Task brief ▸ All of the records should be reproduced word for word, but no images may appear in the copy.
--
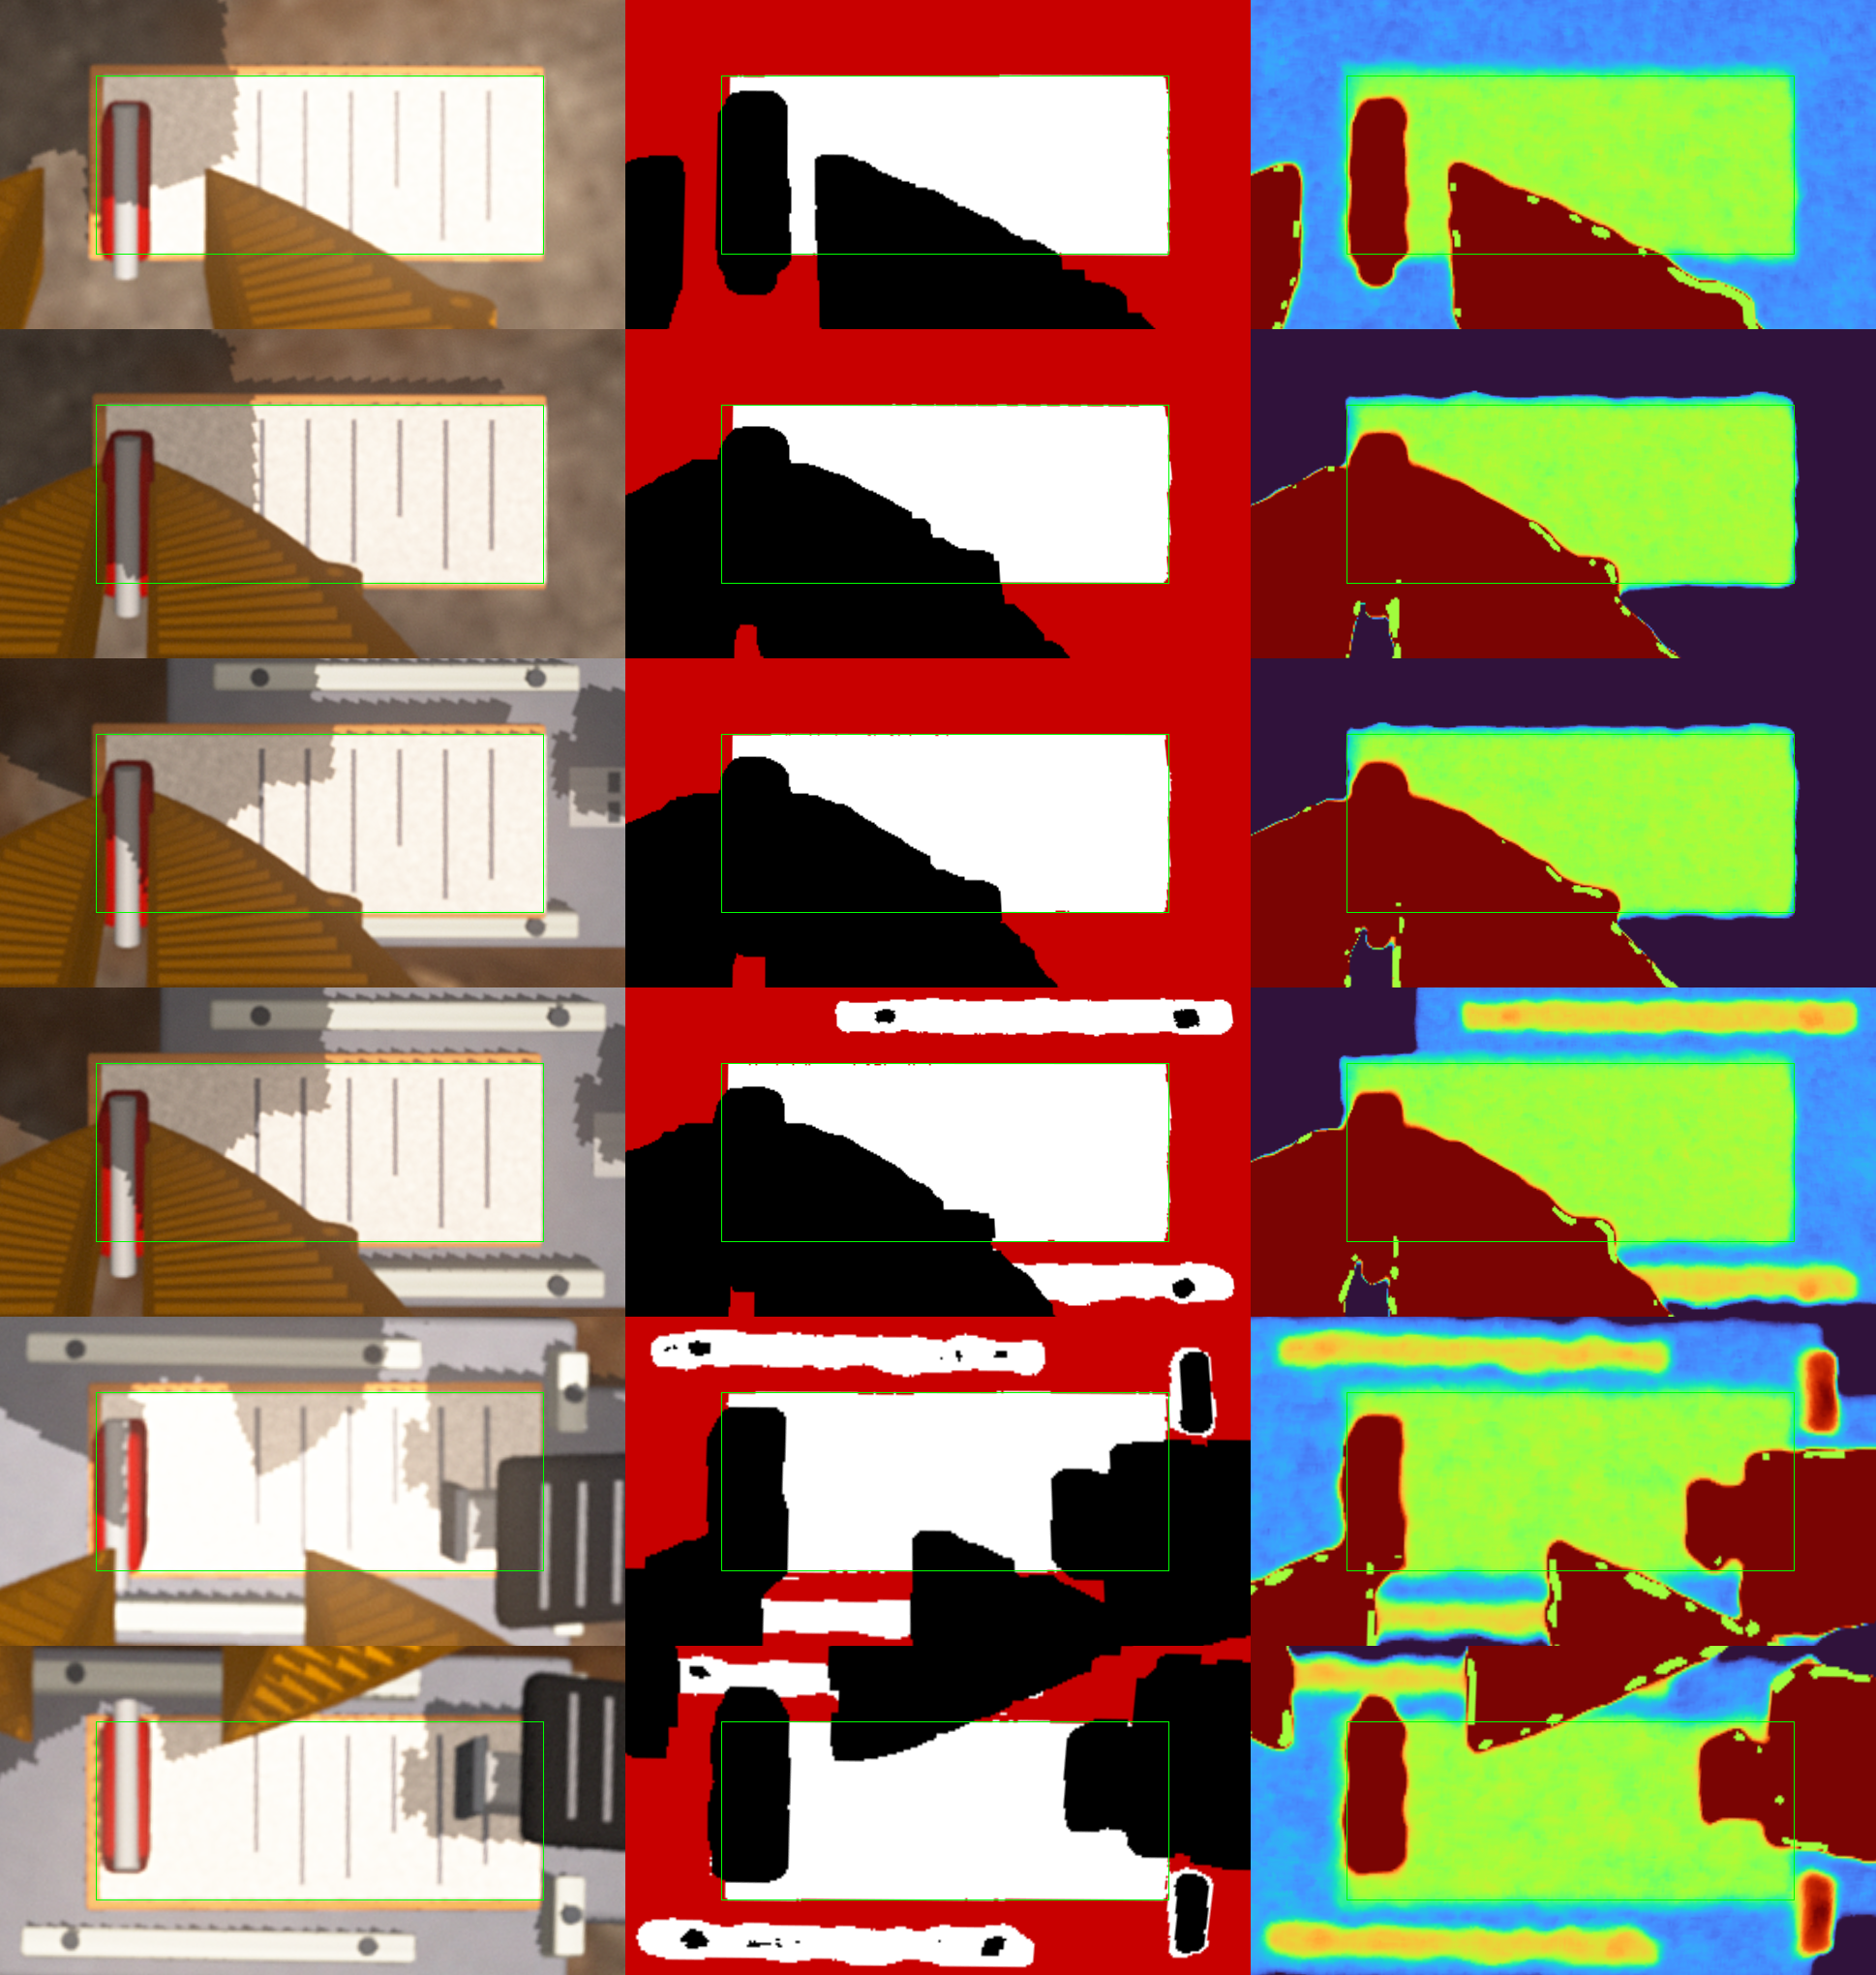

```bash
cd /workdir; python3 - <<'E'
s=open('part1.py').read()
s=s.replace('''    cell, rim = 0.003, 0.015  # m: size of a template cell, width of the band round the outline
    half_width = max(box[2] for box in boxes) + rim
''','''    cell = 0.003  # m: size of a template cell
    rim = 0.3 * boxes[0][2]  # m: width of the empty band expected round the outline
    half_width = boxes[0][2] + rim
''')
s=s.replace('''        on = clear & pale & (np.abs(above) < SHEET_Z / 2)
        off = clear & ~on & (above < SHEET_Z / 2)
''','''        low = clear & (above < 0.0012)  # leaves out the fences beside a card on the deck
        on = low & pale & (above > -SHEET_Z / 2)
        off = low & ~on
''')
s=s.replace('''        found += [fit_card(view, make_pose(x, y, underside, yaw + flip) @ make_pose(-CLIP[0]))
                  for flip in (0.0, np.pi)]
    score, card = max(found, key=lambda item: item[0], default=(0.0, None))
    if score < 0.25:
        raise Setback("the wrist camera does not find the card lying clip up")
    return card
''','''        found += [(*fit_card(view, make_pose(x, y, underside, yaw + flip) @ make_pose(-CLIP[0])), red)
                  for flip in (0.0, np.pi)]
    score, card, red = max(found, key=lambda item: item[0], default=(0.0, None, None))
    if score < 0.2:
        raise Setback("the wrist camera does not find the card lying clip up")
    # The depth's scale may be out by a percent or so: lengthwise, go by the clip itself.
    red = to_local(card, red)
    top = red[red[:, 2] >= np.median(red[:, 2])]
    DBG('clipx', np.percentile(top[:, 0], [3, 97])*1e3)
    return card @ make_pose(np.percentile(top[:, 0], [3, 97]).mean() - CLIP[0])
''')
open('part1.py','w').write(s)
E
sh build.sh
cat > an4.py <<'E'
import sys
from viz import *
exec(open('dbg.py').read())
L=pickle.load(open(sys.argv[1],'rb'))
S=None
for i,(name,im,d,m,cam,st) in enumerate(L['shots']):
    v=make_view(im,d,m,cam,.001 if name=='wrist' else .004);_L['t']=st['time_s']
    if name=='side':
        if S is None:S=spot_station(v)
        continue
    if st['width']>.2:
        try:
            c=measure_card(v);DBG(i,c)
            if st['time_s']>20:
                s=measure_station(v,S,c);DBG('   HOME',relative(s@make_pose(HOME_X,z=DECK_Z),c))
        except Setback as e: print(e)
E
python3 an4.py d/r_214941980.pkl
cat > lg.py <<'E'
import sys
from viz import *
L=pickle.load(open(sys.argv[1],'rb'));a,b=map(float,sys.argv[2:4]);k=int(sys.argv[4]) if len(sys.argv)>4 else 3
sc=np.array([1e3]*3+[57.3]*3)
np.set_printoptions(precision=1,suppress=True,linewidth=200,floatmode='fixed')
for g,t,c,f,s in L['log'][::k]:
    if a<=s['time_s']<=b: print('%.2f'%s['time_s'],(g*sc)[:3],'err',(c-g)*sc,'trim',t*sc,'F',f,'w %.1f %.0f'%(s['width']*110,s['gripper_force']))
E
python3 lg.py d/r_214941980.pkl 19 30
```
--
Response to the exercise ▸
```bash
cd /workdir; python3 - <<'E'
s=open('part1.py').read()
s=s.replace('''    cell, rim = 0.003, 0.015  # m: size of a template cell, width of the band round the outline
    half_width = max(box[2] for box in boxes) + rim
''','''    cell = 0.003  # m: size of a template cell
    rim = 0.3 * boxes[0][2]  # m: width of the empty band expected round the outline
    half_width = boxes[0][2] + rim
''')
s=s.replace('''        on = clear & pale & (np.abs(above) < SHEET_Z / 2)
        off = clear & ~on & (above < SHEET_Z / 2)
''','''        low = clear & (above < 0.0012)  # leaves out the fences beside a card on the deck
        on = low & pale & (above > -SHEET_Z / 2)
        off = low & ~on
''')
s=s.replace('''        found += [fit_card(view, make_pose(x, y, underside, yaw + flip) @ make_pose(-CLIP[0]))
                  for flip in (0.0, np.pi)]
    score, card = max(found, key=lambda item: item[0], default=(0.0, None))
    if score < 0.25:
        raise Setback("the wrist camera does not find the card lying clip up")
    return card
''','''        found += [(*fit_card(view, make_pose(x, y, underside, yaw + flip) @ make_pose(-CLIP[0])), red)
                  for flip in (0.0, np.pi)]
    score, card, red = max(found, key=lambda item: item[0], default=(0.0, None, None))
    if score < 0.2:
        raise Setback("the wrist camera does not find the card lying clip up")
    # The depth's scale may be out by a percent or so: lengthwise, go by the clip itself.
    red = to_local(card, red)
    top = red[red[:, 2] >= np.median(red[:, 2])]
    DBG('clipx', np.percentile(top[:, 0], [3, 97])*1e3)
    return card @ make_pose(np.percentile(top[:, 0], [3, 97]).mean() - CLIP[0])
''')
open('part1.py','w').write(s)
E
sh build.sh
cat > an4.py <<'E'
import sys
from viz import *
exec(open('dbg.py').read())
L=pickle.load(open(sys.argv[1],'rb'))
S=None
for i,(name,im,d,m,cam,st) in enumerate(L['shots']):
    v=make_view(im,d,m,cam,.001 if name=='wrist' else .004);_L['t']=st['time_s']
    if name=='side':
        if S is None:S=spot_station(v)
        continue
    if st['width']>.2:
        try:
            c=measure_card(v);DBG(i,c)
            if st['time_s']>20:
                s=measure_station(v,S,c);DBG('   HOME',relative(s@make_pose(HOME_X,z=DECK_Z),c))
        except Setback as e: print(e)
E
python3 an4.py d/r_214941980.pkl
cat > lg.py <<'E'
import sys
from viz import *
L=pickle.load(open(sys.argv[1],'rb'));a,b=map(float,sys.argv[2:4]);k=int(sys.argv[4]) if len(sys.argv)>4 else 3
sc=np.array([1e3]*3+[57.3]*3)
np.set_printoptions(precision=1,suppress=True,linewidth=200,floatmode='fixed')
for g,t,c,f,s in L['log'][::k]:
    if a<=s['time_s']<=b: print('%.2f'%s['time_s'],(g*sc)[:3],'err',(c-g)*sc,'trim',t*sc,'F',f,'w %.1f %.0f'%(s['width']*110,s['gripper_force']))
E
python3 lg.py d/r_214941980.pkl 19 30
```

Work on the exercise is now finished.